Since replacement and/or complementation of chemical fertilizers by biological agents is the need of the hour, and in the case of saffron chemical augmentation is not effective anymore, as the yield is on decline year after year. Despite the availability of chemical fungicides, corm rot caused by Fusarium oxysporum is a major threat to saffron production world over.
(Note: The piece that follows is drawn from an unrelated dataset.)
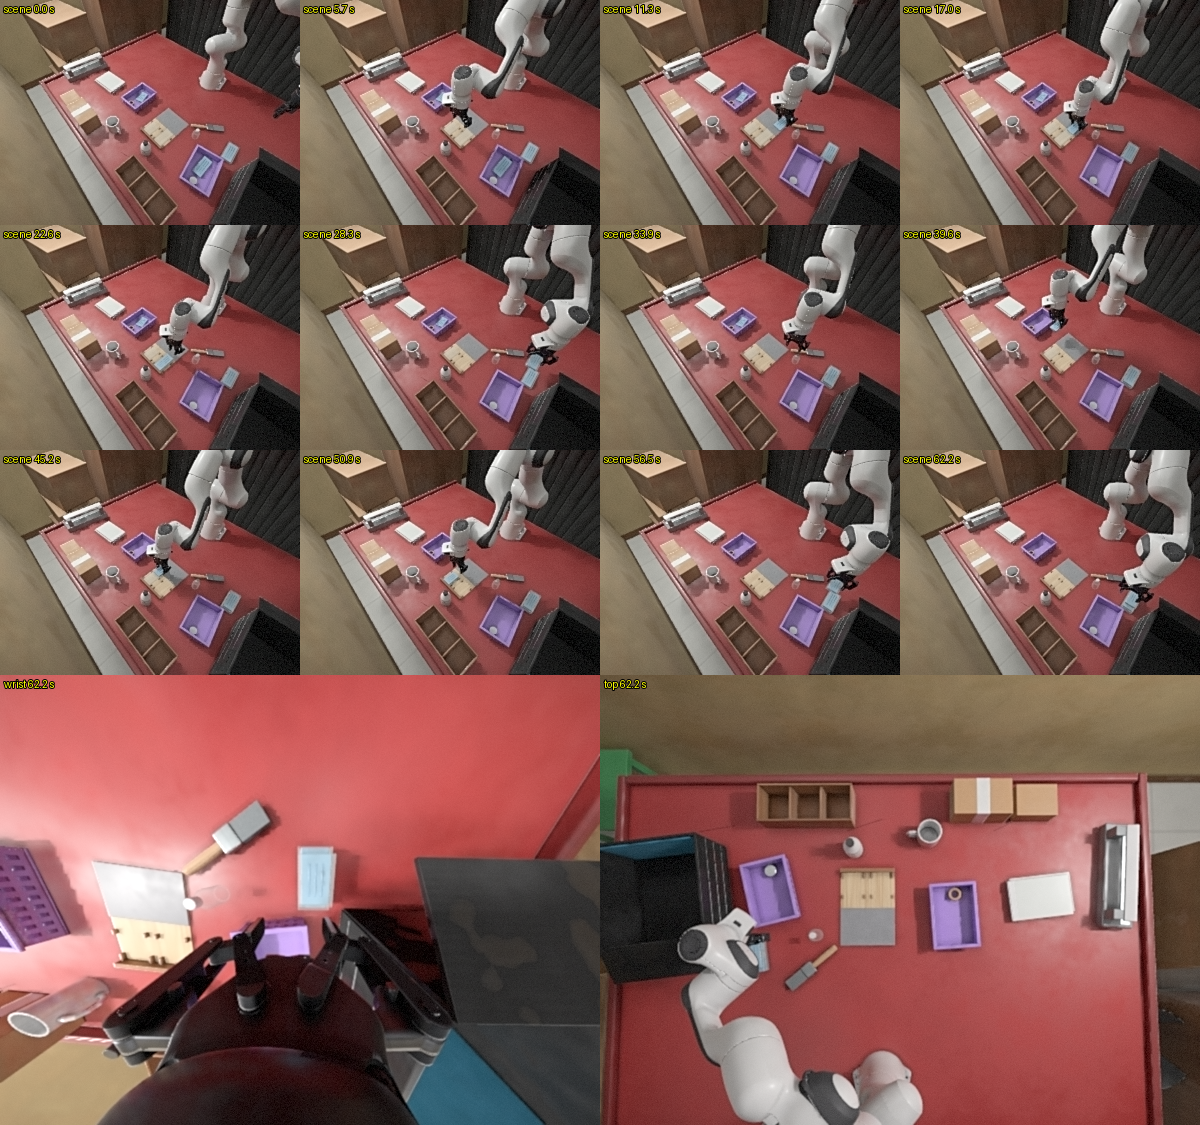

Based on comparison of in-vitro activity, in-planta pot assay for growth parameters, dry matter accumulation, defense enzyme production and expression of the corresponding genes, Bar D5 comes out to be the most suited biostimulant, in comparison to Bam W2. It has a clear advantage for its use as a bioinoculant for Crocus sativus due to its nativeness and its biocontrol activity through ISR. However, the actual molecular cross talk between the Bacillus-corm-pathogen and its signaling needs further investigation. Consequently, it may be evaluated for plant growth promotion and induction of systemic resistance against fungal pathogens, in other plants as well.